從美國欣欣向榮的生物技術發展史中,我們可以看到,該國有很多成功的經驗值得我國產業界借鑒。
從市場分工層面看,政府扮演了有所為有所不為的引導角色。從聯邦到州政府,向來都支持和扶植生物技術產業,特別是在生物研發最早期的基礎研究中,在經費上也給予大力支持。在行政保護、專利法實施、研發費用抵稅等方面給予企業許多的優惠,以鼓勵企業創新和投入。到了產業化的過程,政府基本不介入,即使是有政府研究機構的成果,歷來都是轉讓給企業去實現,政府不介入股權投資和具體企業的運行管理。市場化造就了美國生物技術的高效運營和產出。
在立法層面看,所有與藥企相關的諸如專利法、藥品審批法、藥品價格和非正當競爭等,國會都充分聽取各方面意見,權衡利弊后制定出既適合企業發展、又保護消費者利益的種種法律法規。在法律制定過程中,不僅注重它的嚴謹和合理性,更重視它的條款定義闡釋的確定性和可實施性及可監督性。
資本市場已成熟,投資人對風險的承受力較強。在生物技術領域,美國的民間和工業界投資早就遠遠超過政府投資,由市場和產業資本為主導而進行的生物技術產業投資和商業化運營,在美國是極為成熟和有序的。美國的稅務政策是:投資成功的資本所得因為要承受風險可以給予優惠,即使投資失敗也可以抵扣當年收入直至全額抵完,讓風險基金和天使投資人有更大的耐心和激情去投資和扶植各種創新企業,致使源源不斷的資本注入到源源不斷的項目中。
技術成果接力互補。美國每年有上千家公司從大學研究機構獲得或自主研發新產品,在取得階段性成果后,尋找買家和戰略投資者及大藥廠合作伙伴,已成為生物技術產業的游戲規則和有效分工,大藥廠幾乎一半以上的產品是從生物技術公司購買的,這說明機構越龐大未必越有效率。從學術界到中小企業再到大公司,從專利技術到種子資金、天使投資、風險基金,直到后續融資、上市或兼并,企業的不斷創新必須有不斷的資本輸入和造血功能做后盾。
光有好的機制和資源還不夠,生物技術產業發展離不開人這第一因素。中國目前還缺乏非常有經驗的產業界技術高端人才,更缺乏懂技術、懂專利、懂市場、懂經營的綜合性人才。技術轉讓需要技術中介,大學研究機構非常需要專門從事技術轉讓和產業化的專業人才。國外已經形成了一批素質、水平都非常高的專業隊伍,但中國目前還很缺乏這類特殊人才,需要從專業人才中選拔培養。

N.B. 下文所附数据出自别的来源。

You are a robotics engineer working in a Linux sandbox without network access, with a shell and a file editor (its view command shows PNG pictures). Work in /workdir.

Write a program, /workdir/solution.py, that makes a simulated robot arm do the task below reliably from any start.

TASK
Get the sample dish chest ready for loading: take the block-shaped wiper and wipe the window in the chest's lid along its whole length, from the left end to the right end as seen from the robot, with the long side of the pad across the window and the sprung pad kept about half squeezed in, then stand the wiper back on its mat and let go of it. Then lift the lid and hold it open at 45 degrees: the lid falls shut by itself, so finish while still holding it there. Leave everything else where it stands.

最后需要強調的是,中國目前在生物技術領域的投資比例很小,中國非常需要懂專業、有耐心、有眼光的生物醫藥風險投資人,沒有天使投資人和風險基金的介入,要讓歷經10年耗資上億元的產品研發成功并上市談何容易。同樣,中國的生物技術行業協會過于弱勢,需要增加經費和捐款并招徠人才,只有全職人員全力投入,積極與政府部門溝通,才能影響政策制定,才能發出全行業統一的呼聲,為企業爭取更好的政策和發展環境。